DIREITO À PRIVACIDADE
Joel Conrado (*)
A questão do direito (e obrigação) da imprensa de informar, do direito da sociedade de ser informada e a presunção de inocência, bem como o direito de imagem e à privacidade de cada cidadão, constituem emaranhado jurídico em quase todos os países.
Aqui na França, uma nova legislação sobre a presunção de inocência, aprovada no ano passado, tem criado problemas no cumprimento de sua missão para a imprensa e a televisão: é proibido o uso da imagem de uma pessoa presa e algemada sob custódia da polícia, já que, sem ter sido condenado em tribunal, o indivíduo goza da presunção de inocência. Certamente o legislador, ao criar essa premissa, visou preservar a imagem constrangedora de um cidadão algemado que eventualmente poderá ser libertado, mesmo sem ter sido indiciado, e meses ou anos mais tarde ser julgado inocente.
Mas a lei, por outro lado, permite que o assaltante ou o estuprador, mesmo preso em flagrante delito, desfrute dessa presunção de inocência: quando filmado ou fotografado pela imprensa com a colaboração de policiais, tem o rosto coberto com jornais ou paletós. Quantos escroques, assaltantes e mesmo estupradores deixam de ser reconhecidos por se aproveitarem, no sentido explicito da lei, dessa determinação jurídica?
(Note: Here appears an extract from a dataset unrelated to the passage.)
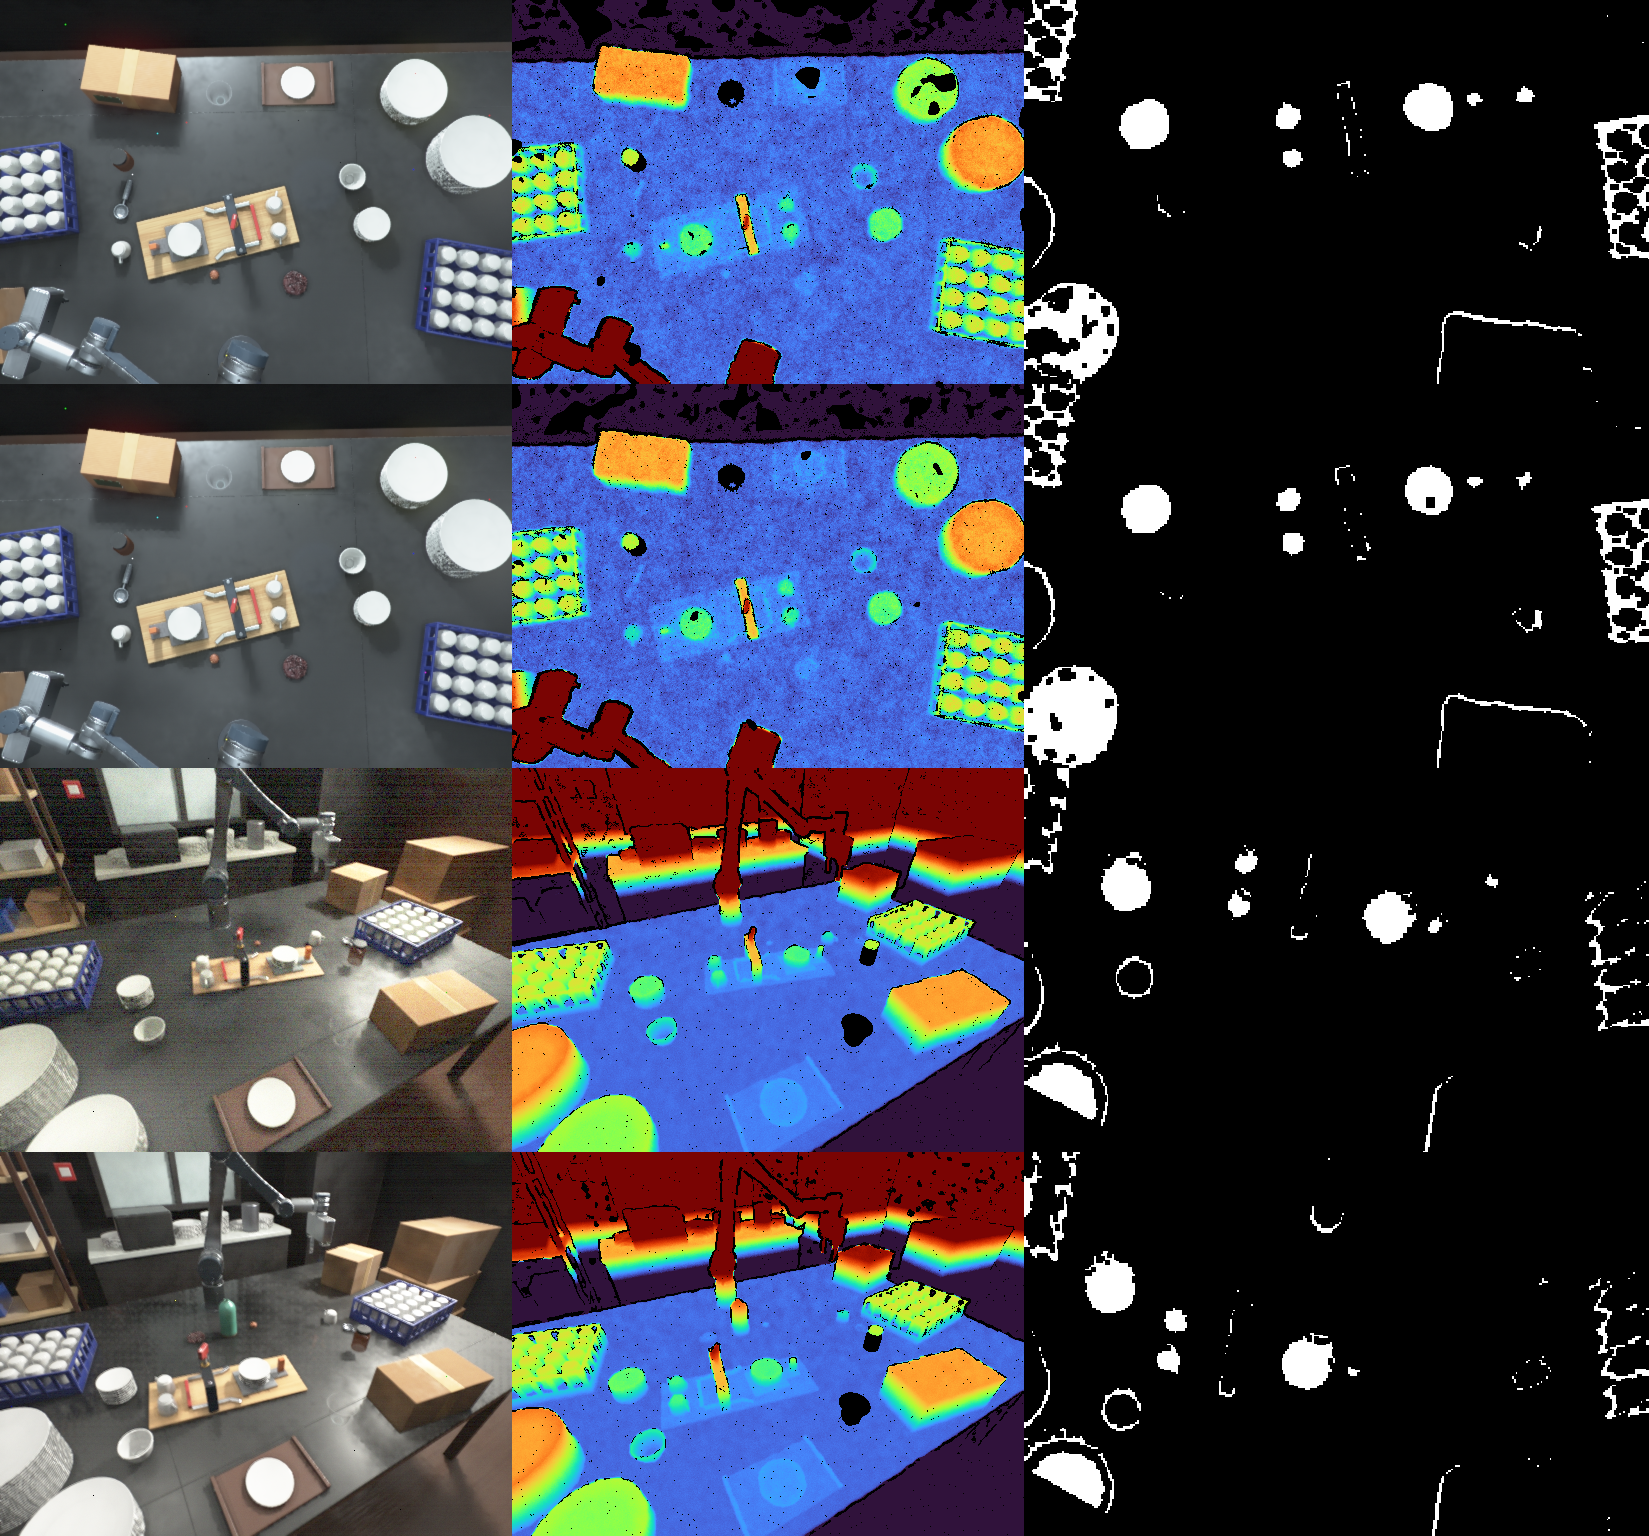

Privacidade, produto comercializável
Mais grave ainda é o uso da imagem, sobre a qual o cidadão francês tem direito total e absoluto. Mesmo quando entrevistado na rua ou em qualquer lugar público. O simples fato de falar diante uma câmera de televisão e dar entrevista não garante à emissora o direito de usar o material sem autorização por escrito do entrevistado, como esclareceu debate recente na TV. Na campanha eleitoral francesa, o direito de resposta foi dado a um cidadão filmado em reunião de um partido de esquerda. Sua imagem, fazendo uma pergunta a um candidato, foi usada em reportagem, dando a impressão de ser ele um eleitor de esquerda ? o que não era verdade. Ele poderia ter pedido a condenação da emissora por danos morais, pelo uso indevido de sua imagem.
Com a tecnologia das câmeras de TV minúsculas, o rosto, por exemplo, de um corrupto é filmado fora de foco, e sua voz distorcida. Embora notórias as evidências materiais do delito, predomina a suposição de inocência, e as imagens na televisão são embaçadas. Mesmo assim, num caso em que uma repórter se passou por paciente e foi molestada sexualmente por um médico, a pequena câmara por ela utilizada, deixada sobre a cadeira, foi suficiente para obter a condenação do molestador.
Já comentei neste Observatório, a propósito da atividade dos paparazzi por ocasião da morte da princesa Diana: "Parece-me que o cerne do problema reside na determinação explícita da caracterização de limite físico da privacidade. Termina ela no portão de nossa casa? Estende-se ela ao interior de um night club ou outro local público? E no interior de um veículo numa via pública, existe privacidade? E o jardim ou piscina de uma residência, garante a privacidade quando se pode ser visto e fotografado de um prédio ou local adjacente? Se a ?vítima? se expõe, não estaria ela abrindo mão dessa privacidade? Onde começa ou termina a privacidade?”
Privacidade é algo que pode ser comercializado, como objetos roubados e drogas. Nestes casos, não houvesse um mercado consumidor o intrujão e o traficante não teriam a quem vender sua parafernália. Não seriam certos órgãos da imprensa os traficantes e nós, leitores, os consumidores?
É a dura realidade, que pode colocar não apenas a imprensa, mas também a sociedade no banco dos réus.